No habrá PREP ni mantas con los números de conteo en las casillas al final de la elección.

Por Luciano Núñez
La expresión “sui géneris” proviene del latín sui genĕris. Se refiere a algo de un género o especie muy singular y excepcional. Y vaya que la elección de personas juzgadoras este 1 de junio lo será.
Primero porque es la primera vez que la ciudadanía tendrá la posibilidad de votar por sus propios juzgadores, en algunos casos, para cargos que tendrán 15 años de duración.
En esencia, la iniciativa promovida por el ex presidente Andrés Manuel López Obrador, metió el bisturí profundo para diseñar otro modelo de justicia, que de aquí a varios lustros sabremos si convino o no. Hay severos detractores que señalan que se borraron muchos años de avance en materia de amparo, por ejemplo, que quedarán en un limbo que todavía desconocemos. Para bien o para mal, eso lo sabremos una vez que el nuevo esquema esté puesto en marcha. El paso fundamental para llegar a ello es primero elegir a las y los juzgadores.
Problemas
Hasta aquí han aparecido dos problemas importantes. El primero en el ámbito federal, con el señalamiento de personas que tenían antecedentes poco claros para ser objeto de votación y, en el ámbito local, el callejón arbitrario que supuso la confección de las plantillas. Es decir, la selección de personas que integran cada una de las tres listas que serán votadas.
Estas candidaturas ya fueron seleccionadas por los tres poderes del estado. Y el problema (o la “particularidad”) es que hubo una extraña coincidencia en los nombres elegidos: Con sólo ver las listas se concluye que hay nombres que se repiten y, en términos sencillos, la ciudadanía no tiene forma de “esquivar el bulto” si lo que quiere es “no” votar por cierta persona juzgadora.

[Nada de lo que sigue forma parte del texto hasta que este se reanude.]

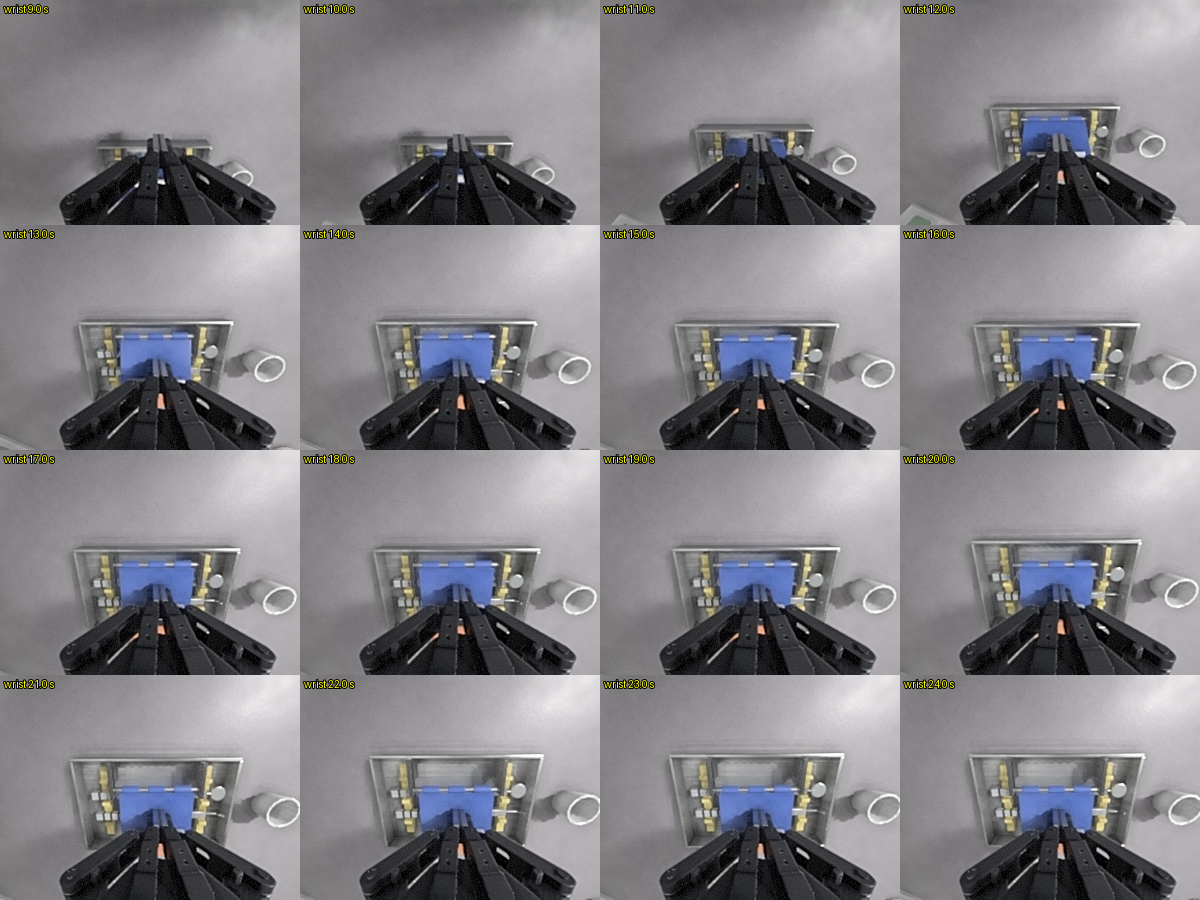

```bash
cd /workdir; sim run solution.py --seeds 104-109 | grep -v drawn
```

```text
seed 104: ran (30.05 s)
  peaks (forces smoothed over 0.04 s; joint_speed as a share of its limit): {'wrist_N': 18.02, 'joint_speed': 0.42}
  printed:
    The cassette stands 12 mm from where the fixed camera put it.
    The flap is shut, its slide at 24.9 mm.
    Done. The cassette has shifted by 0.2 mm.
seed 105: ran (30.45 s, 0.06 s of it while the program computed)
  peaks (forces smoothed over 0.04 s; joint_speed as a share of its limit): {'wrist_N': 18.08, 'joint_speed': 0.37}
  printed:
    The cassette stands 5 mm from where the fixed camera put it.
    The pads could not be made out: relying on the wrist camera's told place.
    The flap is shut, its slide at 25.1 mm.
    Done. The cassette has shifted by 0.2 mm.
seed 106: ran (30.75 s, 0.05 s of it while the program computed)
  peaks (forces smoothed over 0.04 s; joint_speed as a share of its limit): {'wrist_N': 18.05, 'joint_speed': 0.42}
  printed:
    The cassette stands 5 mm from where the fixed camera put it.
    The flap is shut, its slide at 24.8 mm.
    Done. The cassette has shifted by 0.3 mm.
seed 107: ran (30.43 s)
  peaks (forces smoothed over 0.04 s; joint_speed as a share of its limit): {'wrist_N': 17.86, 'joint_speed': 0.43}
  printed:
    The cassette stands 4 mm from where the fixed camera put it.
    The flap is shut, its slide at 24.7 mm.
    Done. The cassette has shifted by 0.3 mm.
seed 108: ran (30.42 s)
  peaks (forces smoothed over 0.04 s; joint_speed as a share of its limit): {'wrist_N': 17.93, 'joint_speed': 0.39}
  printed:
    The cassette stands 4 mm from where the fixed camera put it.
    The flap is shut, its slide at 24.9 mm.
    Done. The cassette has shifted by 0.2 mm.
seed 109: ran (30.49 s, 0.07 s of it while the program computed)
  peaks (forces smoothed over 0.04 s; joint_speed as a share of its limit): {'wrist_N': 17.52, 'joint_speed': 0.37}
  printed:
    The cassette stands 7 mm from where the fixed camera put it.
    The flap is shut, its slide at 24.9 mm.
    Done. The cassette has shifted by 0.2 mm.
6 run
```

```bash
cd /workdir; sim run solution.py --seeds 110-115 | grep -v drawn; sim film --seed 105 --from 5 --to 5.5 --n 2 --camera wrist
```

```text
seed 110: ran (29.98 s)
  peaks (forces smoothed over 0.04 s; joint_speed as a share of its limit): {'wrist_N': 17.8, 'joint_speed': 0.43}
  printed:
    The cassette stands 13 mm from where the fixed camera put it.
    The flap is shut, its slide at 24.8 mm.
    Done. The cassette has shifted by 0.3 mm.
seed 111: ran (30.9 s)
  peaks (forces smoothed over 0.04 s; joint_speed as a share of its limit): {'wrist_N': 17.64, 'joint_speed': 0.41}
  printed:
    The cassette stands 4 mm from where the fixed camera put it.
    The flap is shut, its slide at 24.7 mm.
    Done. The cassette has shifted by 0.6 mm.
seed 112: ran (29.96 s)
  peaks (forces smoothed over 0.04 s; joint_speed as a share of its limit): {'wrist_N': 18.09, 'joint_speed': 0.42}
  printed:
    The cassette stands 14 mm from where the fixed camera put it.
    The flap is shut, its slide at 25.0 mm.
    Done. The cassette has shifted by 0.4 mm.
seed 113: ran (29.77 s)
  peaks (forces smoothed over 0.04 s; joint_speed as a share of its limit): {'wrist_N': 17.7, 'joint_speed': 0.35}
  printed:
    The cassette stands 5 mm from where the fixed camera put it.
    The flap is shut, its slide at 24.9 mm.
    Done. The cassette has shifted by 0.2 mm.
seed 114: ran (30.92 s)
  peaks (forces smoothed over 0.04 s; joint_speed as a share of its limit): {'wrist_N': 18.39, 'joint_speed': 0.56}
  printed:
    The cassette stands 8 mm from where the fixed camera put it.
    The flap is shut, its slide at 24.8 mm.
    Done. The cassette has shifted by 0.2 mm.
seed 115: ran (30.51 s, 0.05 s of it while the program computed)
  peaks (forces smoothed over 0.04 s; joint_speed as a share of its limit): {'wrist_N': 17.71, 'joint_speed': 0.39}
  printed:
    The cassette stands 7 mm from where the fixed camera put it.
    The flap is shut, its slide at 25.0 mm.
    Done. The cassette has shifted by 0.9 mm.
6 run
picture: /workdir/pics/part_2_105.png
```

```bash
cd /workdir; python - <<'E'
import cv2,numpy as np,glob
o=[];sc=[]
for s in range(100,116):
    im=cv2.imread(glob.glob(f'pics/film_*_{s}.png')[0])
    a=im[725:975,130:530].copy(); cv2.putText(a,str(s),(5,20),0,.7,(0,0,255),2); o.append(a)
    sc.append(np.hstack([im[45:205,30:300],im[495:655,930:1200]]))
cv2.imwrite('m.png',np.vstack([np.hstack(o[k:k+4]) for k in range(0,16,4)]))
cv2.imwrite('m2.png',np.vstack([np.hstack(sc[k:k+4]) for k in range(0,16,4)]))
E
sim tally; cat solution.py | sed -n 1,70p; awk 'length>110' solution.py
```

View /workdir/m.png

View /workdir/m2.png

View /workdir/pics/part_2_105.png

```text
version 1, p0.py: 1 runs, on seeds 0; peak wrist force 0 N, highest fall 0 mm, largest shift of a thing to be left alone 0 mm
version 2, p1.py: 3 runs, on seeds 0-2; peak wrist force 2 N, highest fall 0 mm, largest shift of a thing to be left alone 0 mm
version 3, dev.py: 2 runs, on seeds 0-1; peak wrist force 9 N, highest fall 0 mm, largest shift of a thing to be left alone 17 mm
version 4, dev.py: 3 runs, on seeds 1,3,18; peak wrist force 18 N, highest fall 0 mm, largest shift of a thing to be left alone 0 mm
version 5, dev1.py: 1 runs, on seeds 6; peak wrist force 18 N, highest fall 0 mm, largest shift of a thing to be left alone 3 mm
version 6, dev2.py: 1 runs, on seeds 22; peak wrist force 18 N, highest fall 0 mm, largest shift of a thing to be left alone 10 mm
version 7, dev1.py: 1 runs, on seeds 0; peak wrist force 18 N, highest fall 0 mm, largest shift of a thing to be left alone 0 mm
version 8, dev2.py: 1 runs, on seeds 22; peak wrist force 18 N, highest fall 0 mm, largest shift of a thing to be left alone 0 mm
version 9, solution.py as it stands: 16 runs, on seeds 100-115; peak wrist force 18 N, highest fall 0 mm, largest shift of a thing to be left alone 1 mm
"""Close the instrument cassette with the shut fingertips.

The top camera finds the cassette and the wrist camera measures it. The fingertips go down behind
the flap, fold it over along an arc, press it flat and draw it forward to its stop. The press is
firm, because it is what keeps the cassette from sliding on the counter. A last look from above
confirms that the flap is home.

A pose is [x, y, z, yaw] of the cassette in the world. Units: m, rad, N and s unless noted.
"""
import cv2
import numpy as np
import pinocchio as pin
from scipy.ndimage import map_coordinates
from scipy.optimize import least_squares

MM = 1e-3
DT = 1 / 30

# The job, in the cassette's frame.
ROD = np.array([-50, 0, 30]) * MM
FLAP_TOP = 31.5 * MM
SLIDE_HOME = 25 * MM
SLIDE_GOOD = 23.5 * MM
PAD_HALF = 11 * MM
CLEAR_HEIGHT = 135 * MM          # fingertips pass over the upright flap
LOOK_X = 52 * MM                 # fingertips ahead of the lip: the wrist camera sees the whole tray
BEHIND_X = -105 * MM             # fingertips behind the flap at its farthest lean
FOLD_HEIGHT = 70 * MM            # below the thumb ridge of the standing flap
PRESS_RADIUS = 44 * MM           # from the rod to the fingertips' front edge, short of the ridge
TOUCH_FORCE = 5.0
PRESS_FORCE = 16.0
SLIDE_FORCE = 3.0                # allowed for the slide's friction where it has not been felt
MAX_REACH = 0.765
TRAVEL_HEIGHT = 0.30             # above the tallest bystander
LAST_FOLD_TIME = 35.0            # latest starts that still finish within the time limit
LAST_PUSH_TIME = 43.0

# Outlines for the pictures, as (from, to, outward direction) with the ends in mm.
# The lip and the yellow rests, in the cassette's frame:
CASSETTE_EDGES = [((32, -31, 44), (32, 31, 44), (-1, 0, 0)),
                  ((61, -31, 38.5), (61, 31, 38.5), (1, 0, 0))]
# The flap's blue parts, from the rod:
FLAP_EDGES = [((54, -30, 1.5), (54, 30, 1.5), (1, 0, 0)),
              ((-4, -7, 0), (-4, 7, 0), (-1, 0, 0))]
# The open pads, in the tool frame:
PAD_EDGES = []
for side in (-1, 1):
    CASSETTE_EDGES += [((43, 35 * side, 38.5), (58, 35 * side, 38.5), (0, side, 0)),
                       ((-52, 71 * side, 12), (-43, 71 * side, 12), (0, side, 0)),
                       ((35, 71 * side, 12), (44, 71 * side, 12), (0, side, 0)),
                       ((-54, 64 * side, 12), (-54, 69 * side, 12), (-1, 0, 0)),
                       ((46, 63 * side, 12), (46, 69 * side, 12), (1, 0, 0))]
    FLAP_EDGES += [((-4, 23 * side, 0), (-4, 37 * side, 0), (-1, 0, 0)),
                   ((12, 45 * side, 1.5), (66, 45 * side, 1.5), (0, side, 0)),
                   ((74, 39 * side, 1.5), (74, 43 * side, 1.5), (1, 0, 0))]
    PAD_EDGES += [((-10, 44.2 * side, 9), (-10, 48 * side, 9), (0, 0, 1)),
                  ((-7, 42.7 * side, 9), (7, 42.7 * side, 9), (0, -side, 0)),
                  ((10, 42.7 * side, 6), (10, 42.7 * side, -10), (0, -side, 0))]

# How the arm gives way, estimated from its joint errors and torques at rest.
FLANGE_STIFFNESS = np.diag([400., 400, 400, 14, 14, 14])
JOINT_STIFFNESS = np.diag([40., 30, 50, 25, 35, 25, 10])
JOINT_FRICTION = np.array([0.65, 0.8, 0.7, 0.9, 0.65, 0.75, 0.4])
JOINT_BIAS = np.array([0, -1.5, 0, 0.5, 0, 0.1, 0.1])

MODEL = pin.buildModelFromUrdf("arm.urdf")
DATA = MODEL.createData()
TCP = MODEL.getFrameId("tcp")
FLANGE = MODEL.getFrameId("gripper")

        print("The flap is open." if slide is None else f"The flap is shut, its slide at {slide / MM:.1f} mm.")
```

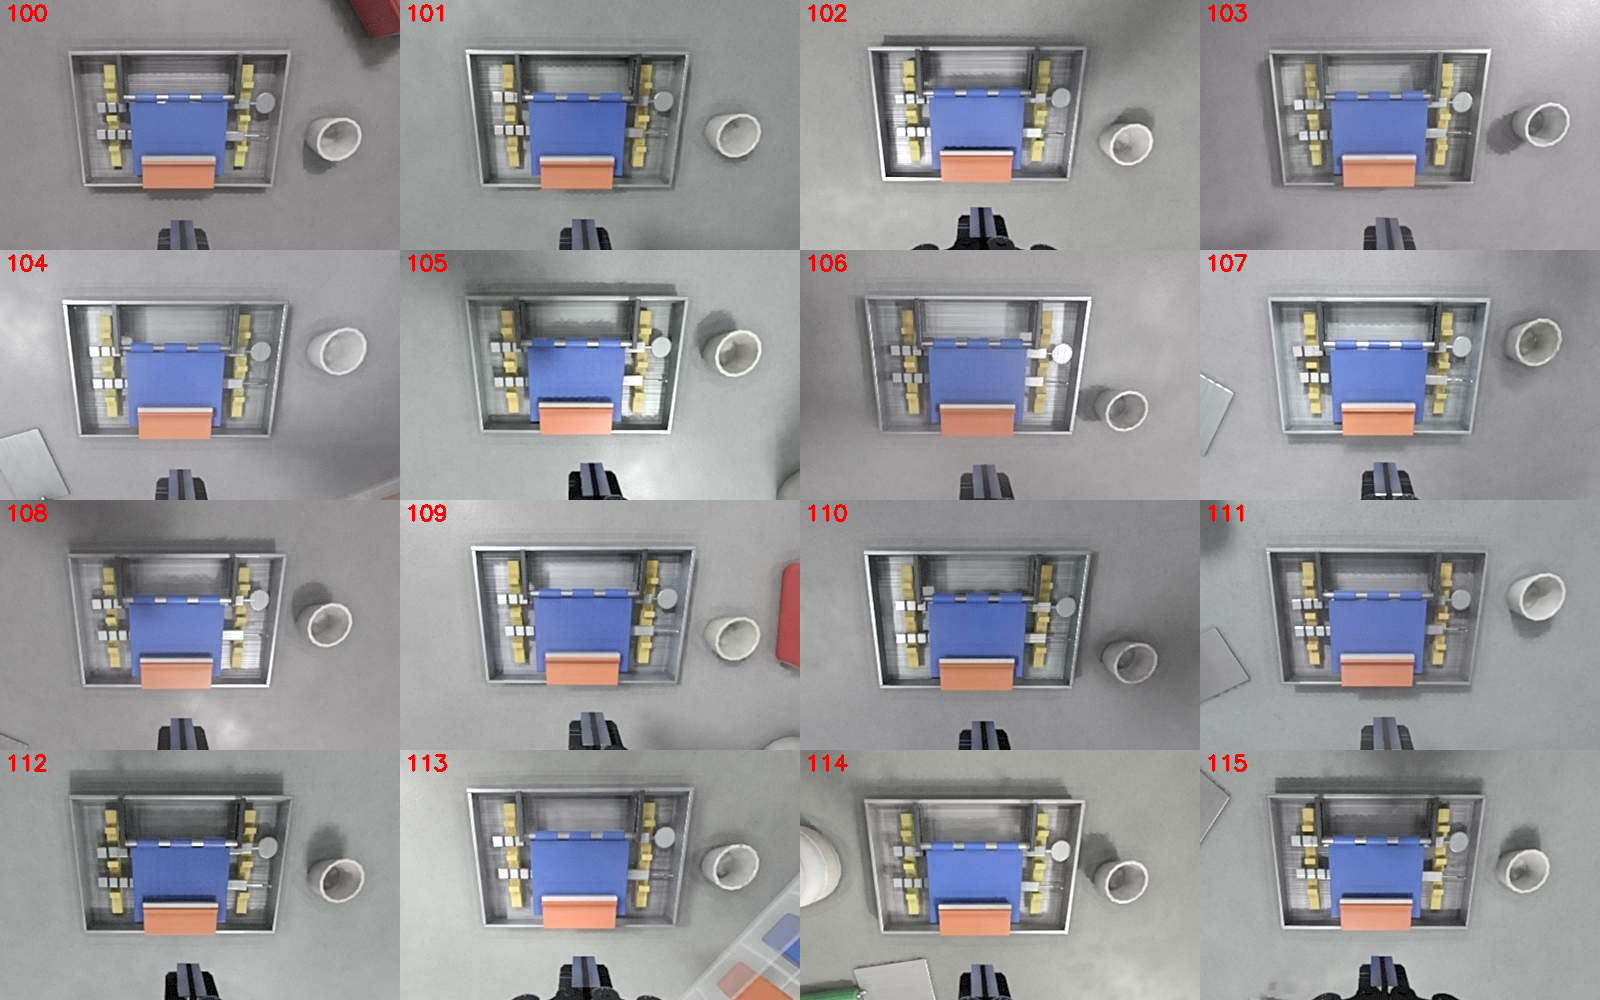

Es un callejón sin salida. En pocas palabras, se trata no de una elección sino de un sometimiento a elegir lo que ya está elegido.
Como la elección es muy “sui géneris”, como decía en el arranque, aún así va marchando, sigue. El acto de elegir es, justamente, poder escoger. En este caso, un número de personas juzgadoras ya está elegido por los poderes del estado, que tuvieron la misma idea en varios casos ya señalados ampliamente, como es el caso de la hermana y esposa del magistrado del Tribunal Electoral de Quintana Roo, Teqroo, Sergio Avilés Demeneghi.
También fue señalada en la prensa local la situación de José Luis Jonathan Yong Mendoza, quien apareció en una investigación de la UIF y sería oportuno que pudiera informarnos si su caso se ha esclarecido para ser, hoy por hoy, otro de los candidatos a nivel estatal.
El día de la elección
Como explicó la presidenta del Instituto Electoral de Quintana Roo, Rubí Pacheco Pérez, en entrevista con Grupo Pirámide, ese día sucederán varios acontecimientos a los que no estamos acostumbrados a ver en una elección. El primero es que No habrá PREP, Programa de Resultados Electorales Preliminares. Y no habrá PREP porque no estarán allí las famosas mantas que se colgaban al final del primer conteo, al término de la elección.
De acuerdo a lo detallado, se empaquetarán las boletas para su traslado a las sedes del Ieqroo y, una vez allí, iniciar el cómputo total, “voto por voto, casilla por casilla”. La funcionaria advirtió que esto pudiera generar confusión, por lo que puso sobre aviso a la ciudadanía en sus intervenciones en la prensa.
Volviendo a la votación, en el ámbito local, la elección (de lo que ya está elegido) es un tanto más fácil: Se puede votar tachando o haciendo una marca en una de las tres “opciones”, donde hay candidaturas de magistrados que llevan años en empresas de publicidad, o jueces que administran bares. Es decir, años sin ejercer como abogados para pasar directo a juzgar.
10 boletas
Dentro de la misma elección, los sistemas de votación son diferentes, como se dijo, en el ámbito local están las planillas ya armadas, pero el ámbito federal se puede escoger cada nombre por separado, anotando un número, como si fuera el “me late” o un bingo.
Es por ello que habrá que armarse se paciencia para llevar a cabo estos dos procesos diferentes en una misma elección, con cuatro boletas locales (dos de las cuales son del mismo color) y seis federales. Además de que a nivel local, los resultados serán emitidos hasta el 12 de agosto.
Huelga decirlo: será una elección muy pero muy “sui géneris”.
El resultados de todo esto lo veremos de aquí a varios lustros, cuando recién nos enteremos si fuimos para adelante o para atrás.